Most recently, she wrote a column for the Times, getting
“old-timers to reflect on their lives,” says Fred Leeson,
the youngest of her three children and a reporter at The Oregonian.
Born in St. Paul, Minn., Jeanne Tellier grew up on a farm in nearby
Farmington. As a child, she was a 4-H state champion bread baker,
and she raised prize-winning shorthorn steers.
She
received a degree in food and nutrition from the University of Minnesota
and later worked for the Eddy Bakery Co. in Helena, Mont., where
she met and married her husband, Del Leeson, a newspaper editor.
He died in 1972.
After World War II, the couple moved to Salt Lake City, where Leeson
taught home economics at the U. She also hosted a weekly radio show,
as well as a children's television show called “Small Fry
Kitchen.”
After
moving to Beaverton in 1961, Leeson obtained a master's degree in
education from Pacific University in Forest Grove. She taught English,
reading, and writing at West Sylvan Middle School until retiring
in 1976.
Leeson served 11 years on the Washington County (Ore.) Fair Board.

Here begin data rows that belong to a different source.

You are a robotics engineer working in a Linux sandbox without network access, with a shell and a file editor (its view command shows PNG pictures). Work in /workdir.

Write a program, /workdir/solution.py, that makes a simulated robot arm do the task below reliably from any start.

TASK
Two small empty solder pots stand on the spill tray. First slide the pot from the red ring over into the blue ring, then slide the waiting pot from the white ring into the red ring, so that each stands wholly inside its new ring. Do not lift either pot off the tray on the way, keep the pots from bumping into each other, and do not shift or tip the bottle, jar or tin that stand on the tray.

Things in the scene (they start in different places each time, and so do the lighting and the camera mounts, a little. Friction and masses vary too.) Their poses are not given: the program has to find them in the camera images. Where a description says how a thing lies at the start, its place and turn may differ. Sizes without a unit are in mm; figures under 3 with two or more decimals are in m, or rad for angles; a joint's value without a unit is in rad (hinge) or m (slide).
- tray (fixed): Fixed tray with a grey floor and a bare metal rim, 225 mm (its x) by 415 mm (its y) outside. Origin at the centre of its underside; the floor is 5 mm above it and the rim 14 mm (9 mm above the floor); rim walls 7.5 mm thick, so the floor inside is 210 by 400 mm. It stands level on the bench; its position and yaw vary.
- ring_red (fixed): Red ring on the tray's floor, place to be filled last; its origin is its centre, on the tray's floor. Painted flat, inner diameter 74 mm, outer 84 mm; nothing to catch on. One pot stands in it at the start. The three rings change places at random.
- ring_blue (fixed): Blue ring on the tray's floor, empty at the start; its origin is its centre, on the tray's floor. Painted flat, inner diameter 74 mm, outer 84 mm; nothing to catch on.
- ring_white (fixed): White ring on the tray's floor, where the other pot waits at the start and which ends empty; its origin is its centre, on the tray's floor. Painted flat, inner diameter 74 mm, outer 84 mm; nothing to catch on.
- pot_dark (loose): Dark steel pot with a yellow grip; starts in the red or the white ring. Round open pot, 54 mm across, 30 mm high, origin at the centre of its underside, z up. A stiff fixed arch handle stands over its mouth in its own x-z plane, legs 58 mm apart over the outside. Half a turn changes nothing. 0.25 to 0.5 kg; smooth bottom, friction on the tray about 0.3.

In 1982, she successfully helped fight a campaign by Washington
County's Planning Commission to sell the fairgrounds. And in 1983
she helped pass a countywide hotel/motel tax to support the fair.
In addition to her son Fred of Northeast Portland,
Leeson is survived by her son George, who owns Image Conscious,
an art-poster publishing company in San Francisco; and daughter,
Susan, a former Oregon Supreme Court justice who lives in Salem
and is a legal consultant.
Edited
from an article published in The Oregonian 6/8/2006.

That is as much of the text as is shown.